2. The Disease of the Infinite

Capital becomes the object of desire when what we desire is not a finite life, but a life unconstrained by limits, a potential that is never given up by becoming something particular and therefore limited, an escape from what is unique and different in the direction of what remains universal and without limit. Satisfaction implies acknowledging difference, and the pursuit of limitless accumulations of wealth defies both difference and the finite satisfaction linked to it. The disease of the infinite leads to attacks on others that originate in the impulse to deprive them of the satisfaction we cannot have. This makes the capitalist process the process of alienation of spirit, a process that implies the loss of human vitality through its transfer or projection onto capital.

3. Spirit of Capitalism

For the early capitalist, the pleasure sought in acquisition was not in consuming wealth, but in owning it. This meant that the acquisitive spirit combined an intense desire to enjoy the pleasures of life with an equally intense urge to exert control over desire by negating it. For the modern-day capitalist, the acquisitive drive has been corrupted by a growing preoccupation with those ephemeral worldly enjoyments the early capitalist viewed with contempt. At the same time, so long as the infinite remains the object, no satisfaction can be found in the real, finite world. Thus, the present-day capitalist also bears a complex relationship to the matter of satisfaction and desire, simultaneously pursuing satisfaction and denying that reality has the capacity to provide it.

4. Creative Destruction

The capitalist spirit plays itself out in a drama of the creation and destruction of the world. While we are in the habit of thinking that this process is all about the creation of objects capable of a higher order of satisfaction, it is actually a process not of gaining but of losing. In this process, the losers are the most important actors. We can understand the capitalist process, then, as a loser’s game.
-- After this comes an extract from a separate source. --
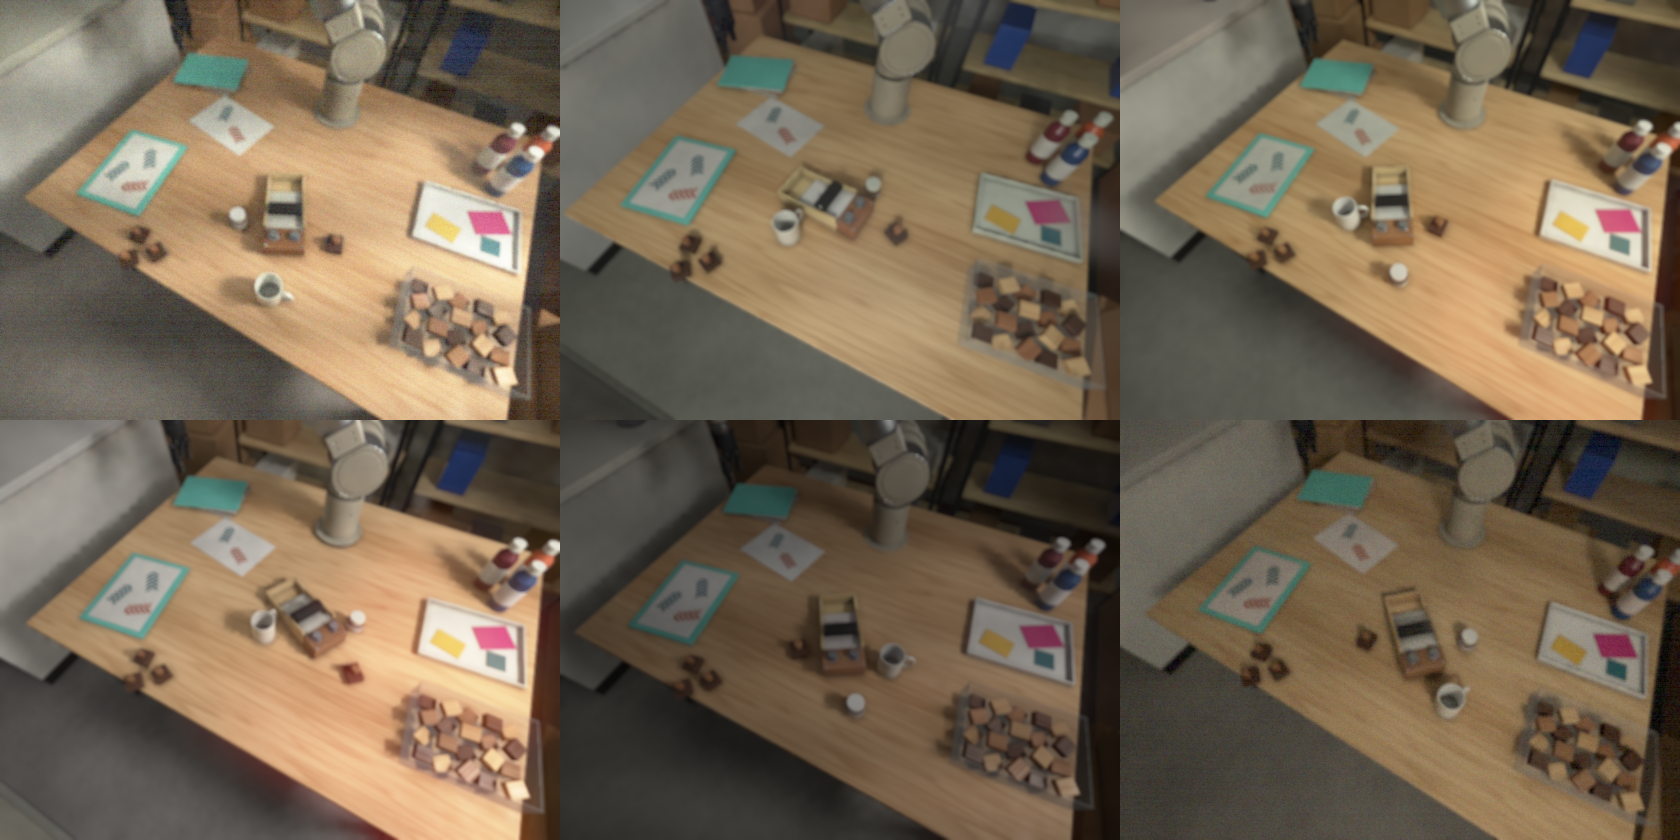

While the game is meant to enable us to reconceive ourselves in a shape that provides definitive evidence of our intrinsic value, its effect is the opposite: to reinforce doubt about the self. Capitalism is not about self-interest but self-doubt.

5. Political Consequences

There is a tension between the spirit of capitalism and regulating what individuals can do with their wealth. Further, so far as regulation is meant to lessen the impact of losing on life chances, it reduces or eliminates the experience of loss that is so much a part of the purpose of the capitalist process. Finally, intolerance of regulation and authority results when we substitute fantasy for reason (our connection to external reality) as the basis for conduct and relating, a substitution implied in the disease of the infinite. Among the factors promoting this substitution, two are of special importance: the connection between self-interest and greed, and the dominance of fixed ideas rooted not in interests, but in myth and fantasy, a factor also linked to greed.

Conclusion

For freedom or creativity in living, it is not sufficient to have the means of production capable of producing and reproducing the things needed to sustain an already well-defined way of life; it is necessary to have the potential to live a life not yet determined. In other words, there must be a source of revenue capable of supporting varied and changing ways of life. Capital is this source when it is owned not as an end in itself, but as the potential to become something yet to be determined. When this is the case, capital is not desire’s object, but the way we secure that object, and the presence of capital does not imply dominance of greed.